Filipino scholar and historian Teodoro A. Agoncillo, in his ‘A Short History of the Philippines’, wrote that Filipino relationships with one another are guided by Filipino traditional attitudes, such as pakikisama (the sense of deep camaraderie, which implies mutual respect and help), utang na loob (which demands that a man pay his debt of gratitude to a friend or another person who has helped him), and Filipino traits such as hospitality, respect for elders, closeness of family ties and loyalty to a friend. Benigno S. Aquino, Jr. had at the very least an operational relationship with the Communist Party of the Philippines and the New People’s Army which were trying to bring down the government and the democratic system in the Philippines, at the same time that he himself was a high official of that Government. While condemnable, one can, by a strenuous stretch of reasoning, accept such reality as a traditional politician trying everything, including active conspiracy with an intrusive foreign ideology and power, to capture the presidency. But there is an inescapable truth here: if a man can’t be loyal to close friends and comrades about to face danger, how can he be loyal to people whom he does not know? How can he be loyal to a people? He can use them, manipulate them, even sacrifice them fatally to further his ambitions and the interests of his family; but loyalty, never.

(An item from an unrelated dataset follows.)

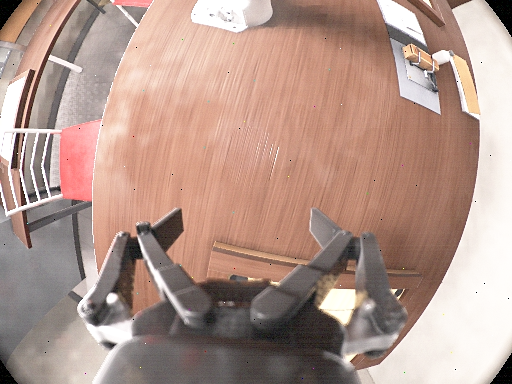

Once there was a star, he may or may not have been Red, which is not altogether an important differentiation in the strategic sense. One who once had been a Red conspirator may be your most important ally in some future time and for some very good strategic reason. But he certainly was not a worthy, loyal friend and couldn’t have been loyal to a people he didn’t know. This goes beyond politics and the ordinary mundane; it has to do with real character and the true worth of a person. Perhaps the God of History has ordained that two seemingly disparate events, wide apart in time, become connected by the common thread of one person and the same day of the same month. That, on a weekend Sunday afternoon, August 21, 1983, that person had to go through his own personal Plaza Miranda. The first Plaza Miranda was clearly meant to be an instrument of national manipulation. This second Plaza Miranda may have been similarly utilized.
In intelligence if there is any doubt, there is no doubt.